As tradition dictates at all military functions where meals are served, POW/MIA servicemembers are not only remembered, but honored.
“You may have noticed the small table set in a place of honor,” explained Chief Hospital Corpsman Aia K. Jenkins, explaining to those in attendance the formalities involved with the Prisoner of War/Missing in Action ceremony. “Before we begin [the Hospital Corps birthday celebration] this evening, we will pause for a moment to recognize our fallen comrades.”
According to Hospital Corpsman 1st Class Alaina S. Hall, Hospital Corps Ball master of ceremonies, there is special meaning in the POW/MIA ceremony of the Hospital Corps ball.
“During our planning we were sure to share with our younger Sailors on the significance of not just the ball, but also the POW/MIA ceremony. That’s who we are as corpsmen,” stated Hall.
The ball’s guest of honor and keynote speaker Master Chief Hospital Corpsman Christine Moore, former Naval Hospital Bremerton staff member, pointedly reflected on the historical relevance of the corpsman rate, along with the responsibility and resourcefulness which they are known.
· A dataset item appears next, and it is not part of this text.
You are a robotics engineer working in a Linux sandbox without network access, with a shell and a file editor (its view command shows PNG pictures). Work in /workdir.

Moore shared how in 1942 during the early days of America’s entry in World War II, during a patrol against the Imperial Japanese Navy on USS Sea Dragon (SS 914), somewhere in the vastness of the South China Sea, Pharmacist's Mate Wheeler B. Lipes was called upon to undertake an emergency appendectomy on a sickened crewmember, Seaman Darrell Rector.
“A diesel submarine. So you know it was hot, cramped, definitely no email,” remarked Moore, currently assigned to Submarine Group 9 after serving as a independent duty corpsman aboard ballistic missile submarine USS Ohio (SSGN 726), noting how Lipes used his initiative to improvise for the necessary instruments – spoons and even a tea strainer were modified - to perform the surgery, the first of its’ kind on a submarine.
The emergency operation was a success.
“As hospital corpsmen we do what we can to care for our patients. Sailors and Marines call us, ‘doc.’ We jump when we hear ‘corpsman up!’ We run into danger when others go the other way. We’re often sleep-deprived. We also cry. We cry behind closed doors. We cry at loss of life. We cry at saving a life. We cry when we’re thanked and we even cry over sea stories,” said Moore.
“Every corpsman here plays an integral part in being everything from a mother and father to preacher and provider when caring for our patients,” stressed Moore. “Being a hospital corpsman is the most rewarding job any of us will have.”
The Hospital Corps is the largest rating in the U.S. Navy. After being established June 17, 1898, they are currently approximately 27,000 active duty and reserve men and women with expertise in 40 individual Navy Medicine enlisted specialty skills from aerospace medicine technician to Fleet Marine Force to submarine independent duty corpsman.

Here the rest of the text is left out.